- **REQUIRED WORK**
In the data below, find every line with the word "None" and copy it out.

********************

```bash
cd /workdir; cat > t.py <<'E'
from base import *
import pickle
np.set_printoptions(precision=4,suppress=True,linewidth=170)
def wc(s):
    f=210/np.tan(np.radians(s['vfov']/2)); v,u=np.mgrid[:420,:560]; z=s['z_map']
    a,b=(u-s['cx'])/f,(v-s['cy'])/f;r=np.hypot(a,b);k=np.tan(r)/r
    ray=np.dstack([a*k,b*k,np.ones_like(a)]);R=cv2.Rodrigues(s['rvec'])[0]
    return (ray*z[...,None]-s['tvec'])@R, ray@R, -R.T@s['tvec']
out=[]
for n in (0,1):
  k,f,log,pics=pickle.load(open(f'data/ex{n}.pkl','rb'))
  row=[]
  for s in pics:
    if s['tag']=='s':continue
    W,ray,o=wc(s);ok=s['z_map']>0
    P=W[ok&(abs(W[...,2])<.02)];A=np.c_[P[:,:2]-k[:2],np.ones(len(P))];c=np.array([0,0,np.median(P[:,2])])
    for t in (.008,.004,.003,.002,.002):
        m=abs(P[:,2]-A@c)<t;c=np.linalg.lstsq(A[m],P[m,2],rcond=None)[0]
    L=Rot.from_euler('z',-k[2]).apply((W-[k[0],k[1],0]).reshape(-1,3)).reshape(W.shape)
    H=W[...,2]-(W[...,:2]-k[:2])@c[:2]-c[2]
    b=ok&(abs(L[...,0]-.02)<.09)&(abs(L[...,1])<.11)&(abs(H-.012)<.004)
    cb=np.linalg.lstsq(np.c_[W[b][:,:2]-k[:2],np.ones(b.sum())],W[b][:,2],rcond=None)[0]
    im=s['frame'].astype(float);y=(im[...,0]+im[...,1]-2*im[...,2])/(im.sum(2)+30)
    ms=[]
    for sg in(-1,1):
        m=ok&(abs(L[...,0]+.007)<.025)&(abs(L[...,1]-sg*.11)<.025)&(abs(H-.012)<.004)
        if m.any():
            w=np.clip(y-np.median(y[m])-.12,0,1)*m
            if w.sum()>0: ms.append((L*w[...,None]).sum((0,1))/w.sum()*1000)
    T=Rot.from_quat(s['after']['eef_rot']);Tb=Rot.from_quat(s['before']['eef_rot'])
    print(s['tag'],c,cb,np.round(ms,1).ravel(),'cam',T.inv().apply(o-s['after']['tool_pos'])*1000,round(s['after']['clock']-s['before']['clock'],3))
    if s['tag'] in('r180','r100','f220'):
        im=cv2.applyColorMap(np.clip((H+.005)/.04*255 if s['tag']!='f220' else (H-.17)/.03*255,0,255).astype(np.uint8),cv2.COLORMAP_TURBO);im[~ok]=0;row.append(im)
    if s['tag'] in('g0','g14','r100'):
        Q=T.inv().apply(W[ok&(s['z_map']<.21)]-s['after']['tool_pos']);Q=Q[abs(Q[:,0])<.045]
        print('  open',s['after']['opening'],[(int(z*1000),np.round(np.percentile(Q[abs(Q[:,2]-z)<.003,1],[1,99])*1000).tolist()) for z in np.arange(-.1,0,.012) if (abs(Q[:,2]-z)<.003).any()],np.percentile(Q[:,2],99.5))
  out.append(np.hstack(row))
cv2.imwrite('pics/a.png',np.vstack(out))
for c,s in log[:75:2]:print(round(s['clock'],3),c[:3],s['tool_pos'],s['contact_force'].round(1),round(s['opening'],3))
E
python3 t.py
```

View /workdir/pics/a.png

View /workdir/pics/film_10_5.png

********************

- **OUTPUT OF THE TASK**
    return (ray*z[...,None]-s['tvec'])@R, ray@R, -R.T@s['tvec']
        m=abs(P[:,2]-A@c)<t;c=np.linalg.lstsq(A[m],P[m,2],rcond=None)[0]
    cb=np.linalg.lstsq(np.c_[W[b][:,:2]-k[:2],np.ones(b.sum())],W[b][:,2],rcond=None)[0]
            if w.sum()>0: ms.append((L*w[...,None]).sum((0,1))/w.sum()*1000)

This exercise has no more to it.